BookmarkStar icon / s shortcut / bulk barStar CVEs for follow-up; filter to them with the Bookmarked chip.
ExportExport button or bulk barBackground Excel export of the current filtered/sorted view. See Exports.
ShareBulk action barShare selected CVEs to a configured integration. See Sharing & Integrations.
Download ReportDetail pageGenerate a formatted PDF report for a single CVE.

Keyboard triage

The list supports keyboard-driven triage:

KeyAction
j / kMove focus down / up
EnterOpen the drawer
xToggle row selection
sToggle bookmark
EscClose the drawer
?Show/hide the shortcut help

See Keyboard Shortcuts for the platform-wide reference.

Common questions

Is "CVE Feeds" a different feature from "Vulnerabilities (CVEs)"? No. /threats/cve-feeds is a redirect to /threat-intelligence/vulnerabilities and loads the exact same page, queue, and data. The two names exist because the feature is reachable from both the Threats and Threat Intelligence areas of the navigation.

How is Priority Score different from CVSS? CVSS is one input (25% of the weight). Priority Score adds exploitation reality (KEV, exploit maturity, ransomware use, threat-intel density) and — critically — whether the CVE touches your assets, then decays older CVEs. It is designed to rank what's worth your time, not the theoretical worst case.

Why does a CVE show zero in "Your Assets" but still appear in the feed? The feed is the full tracked CVE catalogue, not only matched CVEs. Use the My Assets quick-filter to restrict to CVEs that match a detected asset, or the Tracked chip for products you explicitly monitor.

Does changing a CVE's status affect anyone else?

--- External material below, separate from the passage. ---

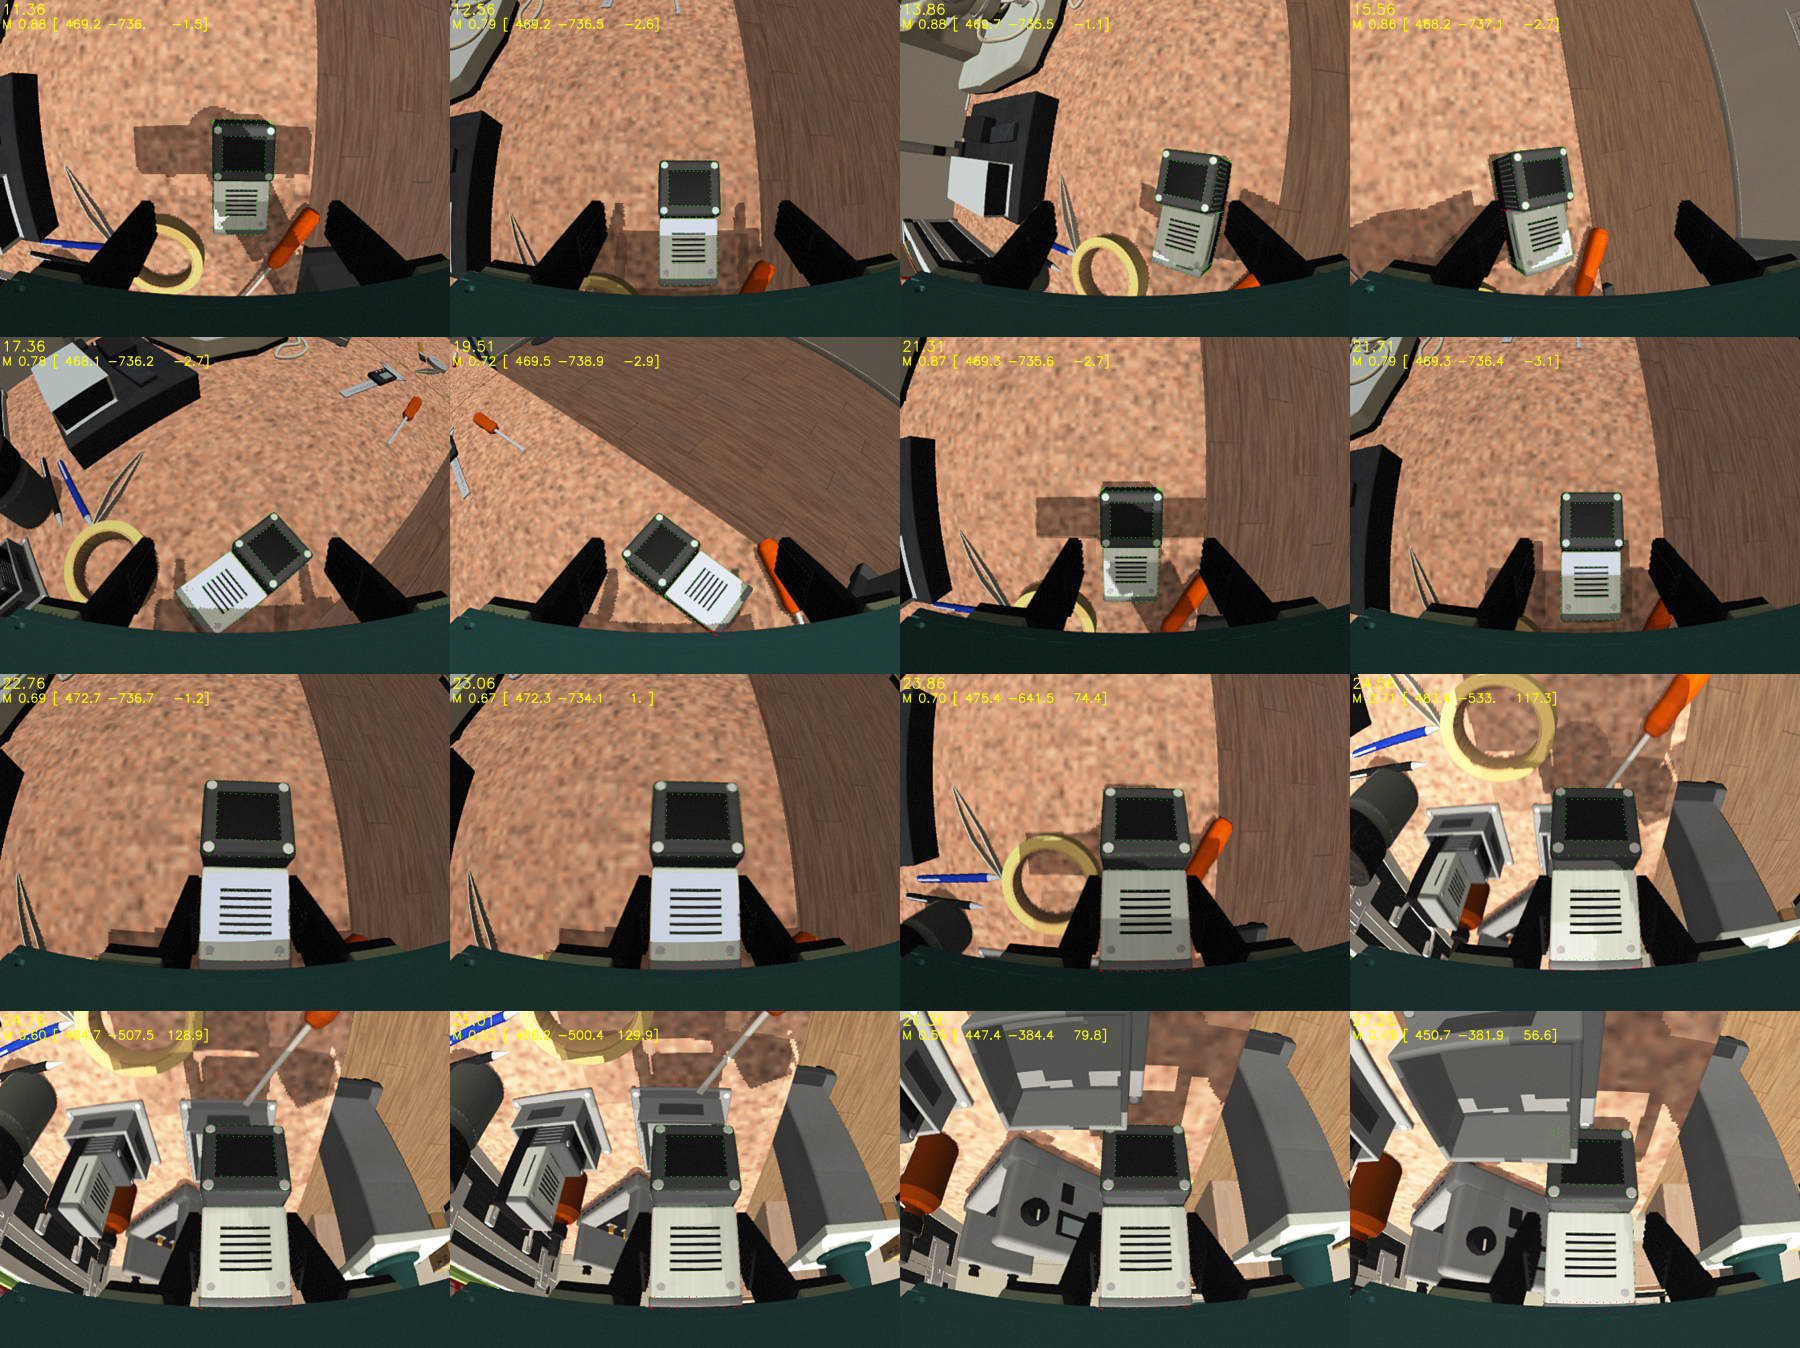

Status is shared workflow state for your organisation — it's how a team coordinates triage. Bookmarks, by contrast, are per-user.

Do my column and view-mode choices stick? Yes — column visibility and view mode are saved in your browser (per device/profile), so they persist across sessions but don't follow you to another machine. Sort order is not remembered between reloads — it resets to Priority Score, descending.

Where do KEV, exploit maturity, and ransomware flags come from? KEV comes from the CISA Known Exploited Vulnerabilities catalogue. Exploit maturity, ransomware-campaign use, threat-intel density (MISP event correlation), and linked actors/malware/campaigns are enrichment ShadowMap maintains in the Threat Intelligence data set.